Traveling with Graham Greene
Reading Travels with my Aunt by Graham Greene. Greene is fuckin' brilliant. I swear. I'm reading his stuff on the train and I find myself dog earring every other page. Some of the stuff is some good, I want to slap myself on the knee and jump up and down and grab the person next to me and say "Can you believe this? You've got to read what this guys wrote here. Incredible."

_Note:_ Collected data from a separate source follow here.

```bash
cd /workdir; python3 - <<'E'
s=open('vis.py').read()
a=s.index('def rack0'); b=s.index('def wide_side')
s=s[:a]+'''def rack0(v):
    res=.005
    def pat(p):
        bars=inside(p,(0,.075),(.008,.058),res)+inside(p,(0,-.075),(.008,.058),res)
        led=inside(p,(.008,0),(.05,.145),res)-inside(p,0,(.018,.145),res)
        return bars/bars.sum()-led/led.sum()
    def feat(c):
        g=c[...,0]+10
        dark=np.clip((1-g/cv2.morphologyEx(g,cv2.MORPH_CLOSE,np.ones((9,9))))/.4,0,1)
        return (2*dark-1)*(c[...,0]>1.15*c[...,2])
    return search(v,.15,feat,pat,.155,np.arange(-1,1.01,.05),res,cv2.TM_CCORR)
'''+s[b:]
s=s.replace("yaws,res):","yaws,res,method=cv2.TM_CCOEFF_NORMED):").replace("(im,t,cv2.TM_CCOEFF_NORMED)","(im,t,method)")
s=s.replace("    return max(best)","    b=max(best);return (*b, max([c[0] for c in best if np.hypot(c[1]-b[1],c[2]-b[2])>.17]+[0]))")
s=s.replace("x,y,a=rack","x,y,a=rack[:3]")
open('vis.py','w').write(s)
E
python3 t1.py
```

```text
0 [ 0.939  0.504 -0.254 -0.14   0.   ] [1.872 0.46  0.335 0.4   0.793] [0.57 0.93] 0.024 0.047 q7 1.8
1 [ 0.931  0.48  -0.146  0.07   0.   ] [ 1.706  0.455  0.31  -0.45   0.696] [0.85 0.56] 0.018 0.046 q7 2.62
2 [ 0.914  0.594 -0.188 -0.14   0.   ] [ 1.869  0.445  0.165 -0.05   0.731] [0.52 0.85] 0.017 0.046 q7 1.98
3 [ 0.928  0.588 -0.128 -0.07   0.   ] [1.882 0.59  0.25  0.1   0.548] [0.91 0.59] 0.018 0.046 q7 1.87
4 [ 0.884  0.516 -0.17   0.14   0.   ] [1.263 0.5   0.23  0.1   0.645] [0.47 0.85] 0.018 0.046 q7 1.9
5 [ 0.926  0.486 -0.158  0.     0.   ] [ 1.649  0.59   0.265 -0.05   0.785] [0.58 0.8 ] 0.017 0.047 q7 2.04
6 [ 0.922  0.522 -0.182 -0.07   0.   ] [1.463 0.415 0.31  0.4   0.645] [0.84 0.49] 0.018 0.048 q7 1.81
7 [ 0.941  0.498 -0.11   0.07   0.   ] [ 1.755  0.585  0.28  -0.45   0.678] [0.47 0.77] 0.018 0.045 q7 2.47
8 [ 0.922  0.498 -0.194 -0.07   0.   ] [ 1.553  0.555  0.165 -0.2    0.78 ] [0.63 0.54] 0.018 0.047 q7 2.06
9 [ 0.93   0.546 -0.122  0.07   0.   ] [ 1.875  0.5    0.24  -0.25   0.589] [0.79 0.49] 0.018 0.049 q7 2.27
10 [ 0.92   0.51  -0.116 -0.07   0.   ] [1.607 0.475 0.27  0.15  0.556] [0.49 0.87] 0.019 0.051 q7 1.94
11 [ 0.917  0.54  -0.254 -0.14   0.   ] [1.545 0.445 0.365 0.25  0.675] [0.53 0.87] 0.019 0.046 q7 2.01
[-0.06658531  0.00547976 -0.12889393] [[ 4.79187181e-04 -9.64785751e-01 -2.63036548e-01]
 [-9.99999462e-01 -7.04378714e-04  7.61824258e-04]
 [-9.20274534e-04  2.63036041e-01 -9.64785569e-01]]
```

This was one of my favorites:
pg 52: "One of the few remarks of age which I noticed in my aunt was her readiness to abandon one anecdote while it was yet unfinished for another. Her conversation was rather like an American magazine where you have to pursue a story, skipping from page twenty to page ninety-eight and turning over all kinds of subjects in between: childhood delinquency, some novel cocktail recipes, the love life of a film star, and even quite a different fiction to the one so abruptly interrupted."
Fucking brilliant!
Then there's this:
pg 97: "When a train pulls into a great city I am reminded for the closing moments of an overture. All rural and urban themes of our long journey were picked up again: a factory was followed by a meadow, a patch of autostrada by a country road, a gas-works by a modern church:the houses began to tread on each other's heels, advertisements for Fiat cars swarmed closer together, the conductor who had brought breakfast passed, working intensely down the corridor to rouse some important passenger, the last fields were squeezed out and at last there were only houses, houses, houses, and Milano, flashed the signs, Milano."
Oh God! Oh God! How awesome to read this. I will follow Greene anywhere with writing like that, he'll make even journeying into the pits of hell a god-damn song, tralalala-ing on his way down.